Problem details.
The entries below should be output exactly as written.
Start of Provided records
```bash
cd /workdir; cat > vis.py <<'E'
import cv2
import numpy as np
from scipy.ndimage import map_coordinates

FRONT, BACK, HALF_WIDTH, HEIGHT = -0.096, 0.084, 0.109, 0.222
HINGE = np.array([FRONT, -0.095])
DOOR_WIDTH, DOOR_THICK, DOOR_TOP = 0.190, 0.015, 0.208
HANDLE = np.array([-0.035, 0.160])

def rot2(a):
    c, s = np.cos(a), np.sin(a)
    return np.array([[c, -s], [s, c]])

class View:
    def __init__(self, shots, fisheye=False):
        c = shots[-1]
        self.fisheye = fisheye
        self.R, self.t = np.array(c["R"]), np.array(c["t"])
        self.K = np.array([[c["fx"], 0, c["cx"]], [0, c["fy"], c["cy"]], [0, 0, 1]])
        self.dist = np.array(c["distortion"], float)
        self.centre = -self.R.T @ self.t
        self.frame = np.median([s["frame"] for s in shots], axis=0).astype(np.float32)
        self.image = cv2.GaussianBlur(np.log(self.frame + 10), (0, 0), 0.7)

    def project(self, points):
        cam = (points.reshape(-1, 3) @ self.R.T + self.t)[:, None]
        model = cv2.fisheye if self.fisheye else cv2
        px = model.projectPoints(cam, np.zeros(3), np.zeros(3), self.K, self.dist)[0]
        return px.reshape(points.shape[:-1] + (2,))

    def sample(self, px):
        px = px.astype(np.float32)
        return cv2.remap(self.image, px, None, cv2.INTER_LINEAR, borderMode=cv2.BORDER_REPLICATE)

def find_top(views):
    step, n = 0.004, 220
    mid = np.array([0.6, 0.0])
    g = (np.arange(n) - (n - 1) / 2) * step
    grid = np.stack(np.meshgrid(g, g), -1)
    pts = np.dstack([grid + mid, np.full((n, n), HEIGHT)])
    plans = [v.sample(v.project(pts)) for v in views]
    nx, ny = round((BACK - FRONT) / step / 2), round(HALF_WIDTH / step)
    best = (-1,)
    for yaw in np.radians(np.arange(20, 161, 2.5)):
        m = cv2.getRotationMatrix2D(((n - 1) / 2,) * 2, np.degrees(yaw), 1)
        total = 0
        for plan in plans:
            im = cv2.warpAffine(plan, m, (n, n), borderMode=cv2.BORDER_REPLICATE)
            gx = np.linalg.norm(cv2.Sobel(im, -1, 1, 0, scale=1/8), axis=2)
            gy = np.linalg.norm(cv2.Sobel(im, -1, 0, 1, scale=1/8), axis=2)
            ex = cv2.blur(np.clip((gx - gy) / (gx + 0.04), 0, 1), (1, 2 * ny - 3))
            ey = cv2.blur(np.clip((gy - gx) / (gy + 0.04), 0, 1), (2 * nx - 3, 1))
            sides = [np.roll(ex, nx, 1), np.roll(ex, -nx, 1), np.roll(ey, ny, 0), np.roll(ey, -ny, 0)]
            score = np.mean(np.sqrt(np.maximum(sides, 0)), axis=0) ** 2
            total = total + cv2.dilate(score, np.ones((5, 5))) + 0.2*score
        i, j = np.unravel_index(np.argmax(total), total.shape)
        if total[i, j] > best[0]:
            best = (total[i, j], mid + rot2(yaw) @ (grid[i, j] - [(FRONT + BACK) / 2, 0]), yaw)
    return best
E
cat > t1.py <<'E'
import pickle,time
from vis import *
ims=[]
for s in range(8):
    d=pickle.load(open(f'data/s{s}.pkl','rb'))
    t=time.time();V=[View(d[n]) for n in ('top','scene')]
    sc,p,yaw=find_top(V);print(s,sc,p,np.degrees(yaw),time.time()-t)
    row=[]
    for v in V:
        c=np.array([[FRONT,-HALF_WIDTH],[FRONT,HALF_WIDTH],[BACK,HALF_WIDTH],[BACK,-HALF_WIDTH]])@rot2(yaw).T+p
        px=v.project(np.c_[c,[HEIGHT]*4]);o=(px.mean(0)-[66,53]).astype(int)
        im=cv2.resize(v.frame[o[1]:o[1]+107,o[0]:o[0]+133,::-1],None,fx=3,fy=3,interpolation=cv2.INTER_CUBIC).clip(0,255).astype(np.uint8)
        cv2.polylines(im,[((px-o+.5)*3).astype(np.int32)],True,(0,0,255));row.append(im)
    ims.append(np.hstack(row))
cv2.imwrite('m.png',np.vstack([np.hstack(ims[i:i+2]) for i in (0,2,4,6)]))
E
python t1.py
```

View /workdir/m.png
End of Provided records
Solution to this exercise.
```bash
cd /workdir; cat > vis.py <<'E'
import cv2
import numpy as np
from scipy.ndimage import map_coordinates

FRONT, BACK, HALF_WIDTH, HEIGHT = -0.096, 0.084, 0.109, 0.222
HINGE = np.array([FRONT, -0.095])
DOOR_WIDTH, DOOR_THICK, DOOR_TOP = 0.190, 0.015, 0.208
HANDLE = np.array([-0.035, 0.160])

def rot2(a):
    c, s = np.cos(a), np.sin(a)
    return np.array([[c, -s], [s, c]])

class View:
    def __init__(self, shots, fisheye=False):
        c = shots[-1]
        self.fisheye = fisheye
        self.R, self.t = np.array(c["R"]), np.array(c["t"])
        self.K = np.array([[c["fx"], 0, c["cx"]], [0, c["fy"], c["cy"]], [0, 0, 1]])
        self.dist = np.array(c["distortion"], float)
        self.centre = -self.R.T @ self.t
        self.frame = np.median([s["frame"] for s in shots], axis=0).astype(np.float32)
        self.image = cv2.GaussianBlur(np.log(self.frame + 10), (0, 0), 0.7)

    def project(self, points):
        cam = (points.reshape(-1, 3) @ self.R.T + self.t)[:, None]
        model = cv2.fisheye if self.fisheye else cv2
        px = model.projectPoints(cam, np.zeros(3), np.zeros(3), self.K, self.dist)[0]
        return px.reshape(points.shape[:-1] + (2,))

    def sample(self, px):
        px = px.astype(np.float32)
        return cv2.remap(self.image, px, None, cv2.INTER_LINEAR, borderMode=cv2.BORDER_REPLICATE)

def find_top(views):
    step, n = 0.004, 220
    mid = np.array([0.6, 0.0])
    g = (np.arange(n) - (n - 1) / 2) * step
    grid = np.stack(np.meshgrid(g, g), -1)
    pts = np.dstack([grid + mid, np.full((n, n), HEIGHT)])
    plans = [v.sample(v.project(pts)) for v in views]
    nx, ny = round((BACK - FRONT) / step / 2), round(HALF_WIDTH / step)
    best = (-1,)
    for yaw in np.radians(np.arange(20, 161, 2.5)):
        m = cv2.getRotationMatrix2D(((n - 1) / 2,) * 2, np.degrees(yaw), 1)
        total = 0
        for plan in plans:
            im = cv2.warpAffine(plan, m, (n, n), borderMode=cv2.BORDER_REPLICATE)
            gx = np.linalg.norm(cv2.Sobel(im, -1, 1, 0, scale=1/8), axis=2)
            gy = np.linalg.norm(cv2.Sobel(im, -1, 0, 1, scale=1/8), axis=2)
            ex = cv2.blur(np.clip((gx - gy) / (gx + 0.04), 0, 1), (1, 2 * ny - 3))
            ey = cv2.blur(np.clip((gy - gx) / (gy + 0.04), 0, 1), (2 * nx - 3, 1))
            sides = [np.roll(ex, nx, 1), np.roll(ex, -nx, 1), np.roll(ey, ny, 0), np.roll(ey, -ny, 0)]
            score = np.mean(np.sqrt(np.maximum(sides, 0)), axis=0) ** 2
            total = total + cv2.dilate(score, np.ones((5, 5))) + 0.2*score
        i, j = np.unravel_index(np.argmax(total), total.shape)
        if total[i, j] > best[0]:
            best = (total[i, j], mid + rot2(yaw) @ (grid[i, j] - [(FRONT + BACK) / 2, 0]), yaw)
    return best
E
cat > t1.py <<'E'
import pickle,time
from vis import *
ims=[]
for s in range(8):
    d=pickle.load(open(f'data/s{s}.pkl','rb'))
    t=time.time();V=[View(d[n]) for n in ('top','scene')]
    sc,p,yaw=find_top(V);print(s,sc,p,np.degrees(yaw),time.time()-t)
    row=[]
    for v in V:
        c=np.array([[FRONT,-HALF_WIDTH],[FRONT,HALF_WIDTH],[BACK,HALF_WIDTH],[BACK,-HALF_WIDTH]])@rot2(yaw).T+p
        px=v.project(np.c_[c,[HEIGHT]*4]);o=(px.mean(0)-[66,53]).astype(int)
        im=cv2.resize(v.frame[o[1]:o[1]+107,o[0]:o[0]+133,::-1],None,fx=3,fy=3,interpolation=cv2.INTER_CUBIC).clip(0,255).astype(np.uint8)
        cv2.polylines(im,[((px-o+.5)*3).astype(np.int32)],True,(0,0,255));row.append(im)
    ims.append(np.hstack(row))
cv2.imwrite('m.png',np.vstack([np.hstack(ims[i:i+2]) for i in (0,2,4,6)]))
E
python t1.py
```

View /workdir/m.png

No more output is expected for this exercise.